"Más allá del presidente Castillo, las alarmas han saltado también por el nombramiento del ministro del Interior, Luis Barranzuela, un personaje con múltiples cuestionamientos, entre los que se cuenta su conocida oposición a la erradicación de cultivos de coca" (Foto: Dante Piaggio / El Comercio)

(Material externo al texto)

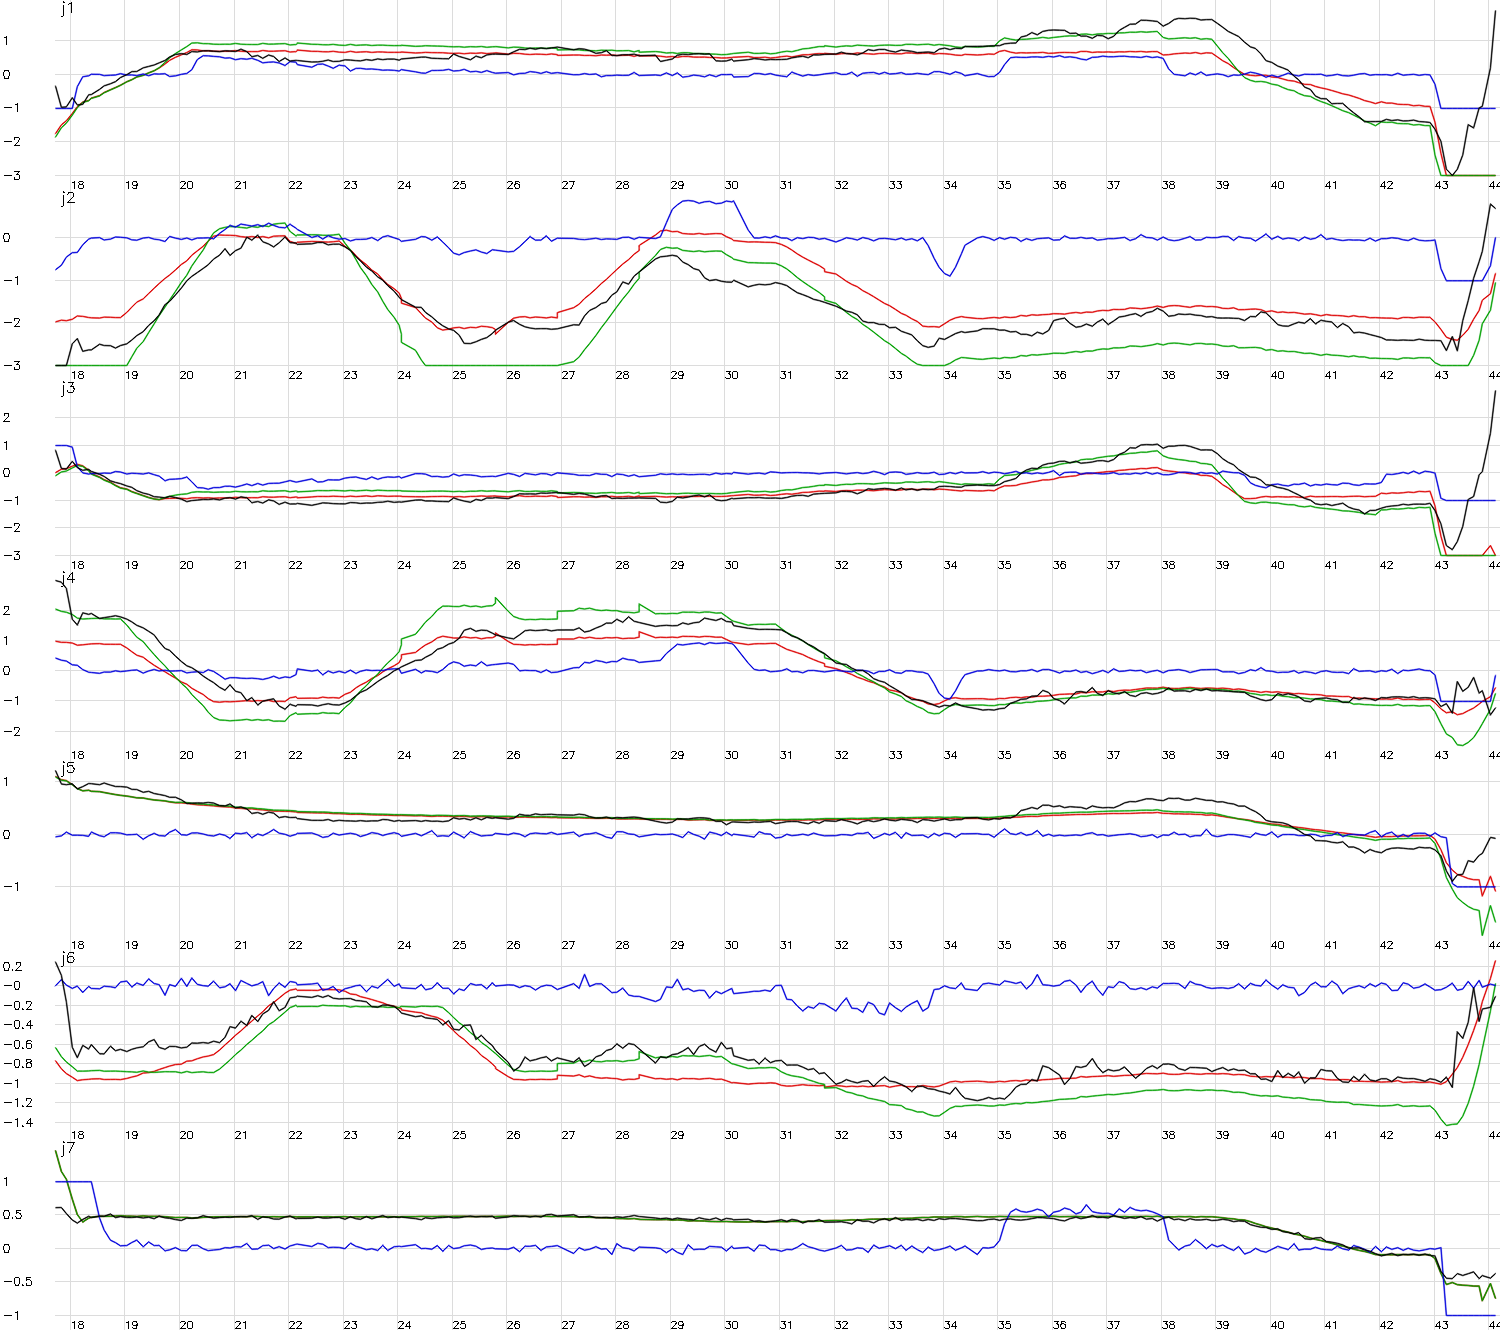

"Más allá del presidente Castillo, las alarmas han saltado también por el nombramiento del ministro del Interior, Luis Barranzuela, un personaje con múltiples cuestionamientos, entre los que se cuenta su conocida oposición a la erradicación de cultivos de coca" (Foto: Dante Piaggio / El Comercio)
/ DANTE PIAGGIO
Editorial El Comercio

Algunos observadores aseguran que el Perú se ha convertido de un tiempo a esta parte en un narcoestado; es decir, en país en el que las principales decisiones de política se toman en función de los intereses de los traficantes de drogas –para el caso nacional, clorhidrato de cocaína–. La afirmación hoy puede ser exagerada, pero es innegable que el camino hacia la expansión sustancial de la influencia del narcotráfico está claro, y este conduce hacia un país inviable.

El número de hectáreas con cultivos de coca habría pasado de 54.000 entre el 2018 y el 2019 a algo más de 60.000 en el 2021, según el renunciante presidente de Devida Fidel Pintado. Más aún, de acuerdo con Rubén Vargas, exministro del Interior, para el 2022 se estiman unas 100.000 hectáreas, espacio suficiente para producir 180.000 toneladas de hoja de coca. El mercado tradicional de coca, vale señalar, requiere apenas el 7% de ese monto. El resto se destinaría a la producción de cocaína. Un informe publicado ayer por este Diario daba cuenta de que, solo en el Vraem, la producción potencial de cocaína ha pasado de 112 toneladas en el 2012 a 280 toneladas en el 2020.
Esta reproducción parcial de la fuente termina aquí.